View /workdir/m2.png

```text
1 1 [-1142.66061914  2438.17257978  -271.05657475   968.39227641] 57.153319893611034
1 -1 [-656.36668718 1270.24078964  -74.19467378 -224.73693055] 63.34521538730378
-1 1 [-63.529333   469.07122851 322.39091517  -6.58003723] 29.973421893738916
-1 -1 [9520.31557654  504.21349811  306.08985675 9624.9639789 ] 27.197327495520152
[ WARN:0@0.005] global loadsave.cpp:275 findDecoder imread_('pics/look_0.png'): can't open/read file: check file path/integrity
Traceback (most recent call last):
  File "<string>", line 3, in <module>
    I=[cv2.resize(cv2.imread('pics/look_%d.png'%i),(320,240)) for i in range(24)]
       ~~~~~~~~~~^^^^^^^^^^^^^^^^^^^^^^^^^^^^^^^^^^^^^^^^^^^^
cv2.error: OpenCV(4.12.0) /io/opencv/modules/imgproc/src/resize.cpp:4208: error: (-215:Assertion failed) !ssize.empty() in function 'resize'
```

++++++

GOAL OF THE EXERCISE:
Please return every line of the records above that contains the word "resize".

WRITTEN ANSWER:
    I=[cv2.resize(cv2.imread('pics/look_%d.png'%i),(320,240)) for i in range(24)]
cv2.error: OpenCV(4.12.0) /io/opencv/modules/imgproc/src/resize.cpp:4208: error: (-215:Assertion failed) !ssize.empty() in function 'resize'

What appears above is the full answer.